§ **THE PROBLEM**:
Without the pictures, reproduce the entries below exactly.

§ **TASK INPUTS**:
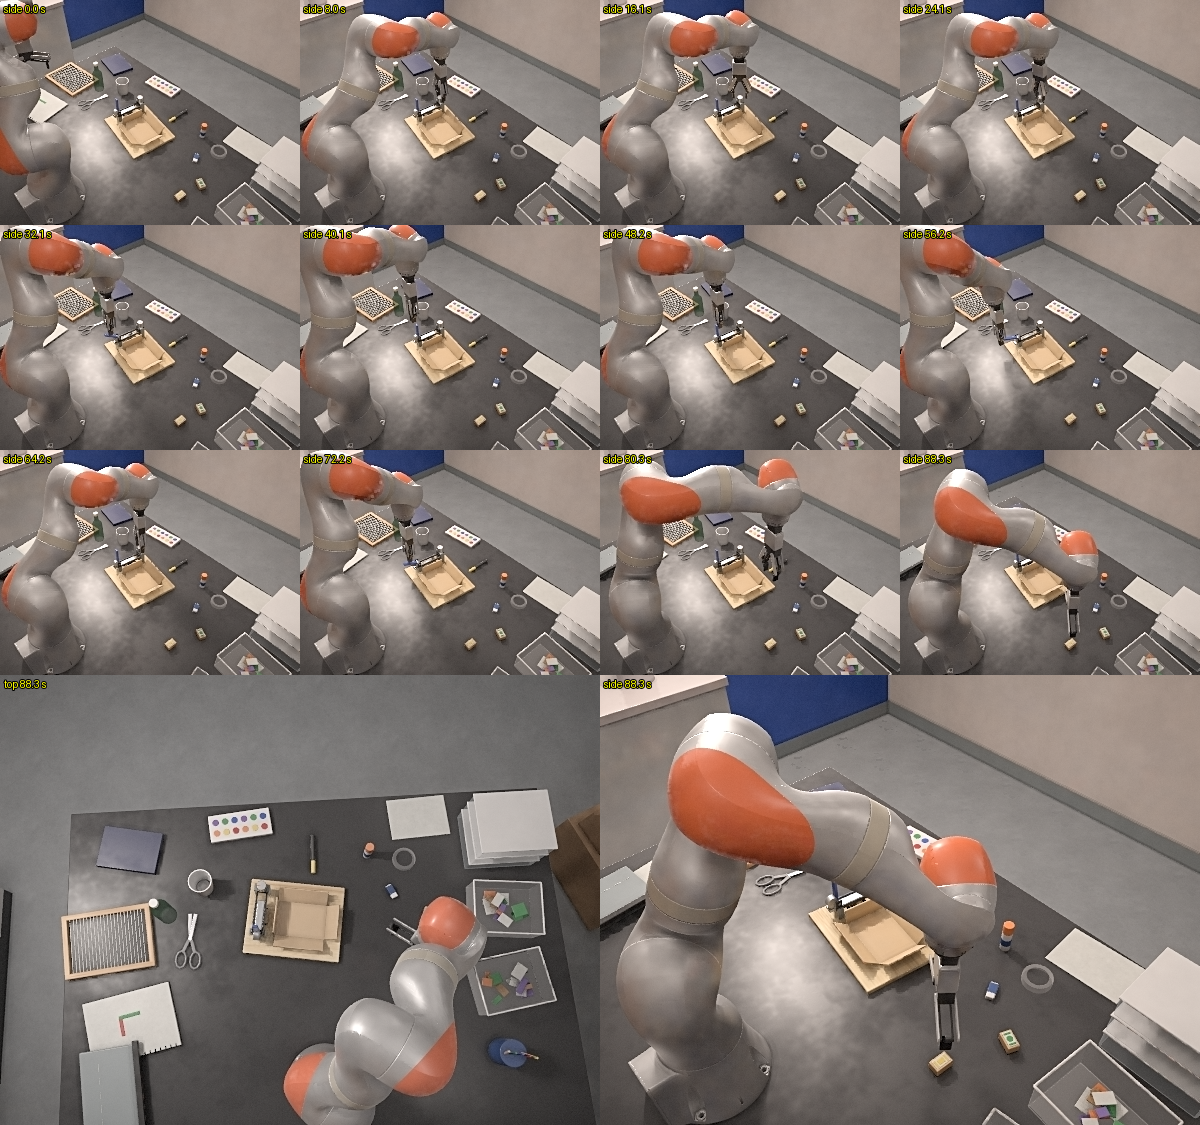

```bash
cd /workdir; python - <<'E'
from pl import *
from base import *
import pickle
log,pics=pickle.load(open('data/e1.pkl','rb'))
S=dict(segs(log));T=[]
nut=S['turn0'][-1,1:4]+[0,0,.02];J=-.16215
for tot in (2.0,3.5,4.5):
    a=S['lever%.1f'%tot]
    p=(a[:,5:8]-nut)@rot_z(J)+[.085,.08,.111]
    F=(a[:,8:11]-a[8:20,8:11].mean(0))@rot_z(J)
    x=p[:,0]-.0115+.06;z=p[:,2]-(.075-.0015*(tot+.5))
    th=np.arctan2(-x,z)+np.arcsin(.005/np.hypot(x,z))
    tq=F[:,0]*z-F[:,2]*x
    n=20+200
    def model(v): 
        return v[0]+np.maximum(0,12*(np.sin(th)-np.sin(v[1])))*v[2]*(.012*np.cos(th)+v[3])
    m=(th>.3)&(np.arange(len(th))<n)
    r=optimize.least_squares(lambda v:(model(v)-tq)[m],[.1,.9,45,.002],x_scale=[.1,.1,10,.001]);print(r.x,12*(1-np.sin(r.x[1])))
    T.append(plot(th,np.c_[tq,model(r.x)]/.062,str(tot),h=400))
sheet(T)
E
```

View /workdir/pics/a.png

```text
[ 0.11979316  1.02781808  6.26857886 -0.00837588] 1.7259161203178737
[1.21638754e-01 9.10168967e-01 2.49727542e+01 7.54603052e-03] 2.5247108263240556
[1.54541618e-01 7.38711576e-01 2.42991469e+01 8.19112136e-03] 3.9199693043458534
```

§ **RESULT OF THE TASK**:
```bash
cd /workdir; python - <<'E'
from pl import *
from base import *
import pickle
log,pics=pickle.load(open('data/e1.pkl','rb'))
S=dict(segs(log));T=[]
nut=S['turn0'][-1,1:4]+[0,0,.02];J=-.16215
for tot in (2.0,3.5,4.5):
    a=S['lever%.1f'%tot]
    p=(a[:,5:8]-nut)@rot_z(J)+[.085,.08,.111]
    F=(a[:,8:11]-a[8:20,8:11].mean(0))@rot_z(J)
    x=p[:,0]-.0115+.06;z=p[:,2]-(.075-.0015*(tot+.5))
    th=np.arctan2(-x,z)+np.arcsin(.005/np.hypot(x,z))
    tq=F[:,0]*z-F[:,2]*x
    n=20+200
    def model(v): 
        return v[0]+np.maximum(0,12*(np.sin(th)-np.sin(v[1])))*v[2]*(.012*np.cos(th)+v[3])
    m=(th>.3)&(np.arange(len(th))<n)
    r=optimize.least_squares(lambda v:(model(v)-tq)[m],[.1,.9,45,.002],x_scale=[.1,.1,10,.001]);print(r.x,12*(1-np.sin(r.x[1])))
    T.append(plot(th,np.c_[tq,model(r.x)]/.062,str(tot),h=400))
sheet(T)
E
```

View /workdir/pics/a.png

```text
[ 0.11979316  1.02781808  6.26857886 -0.00837588] 1.7259161203178737
[1.21638754e-01 9.10168967e-01 2.49727542e+01 7.54603052e-03] 2.5247108263240556
[1.54541618e-01 7.38711576e-01 2.42991469e+01 8.19112136e-03] 3.9199693043458534
```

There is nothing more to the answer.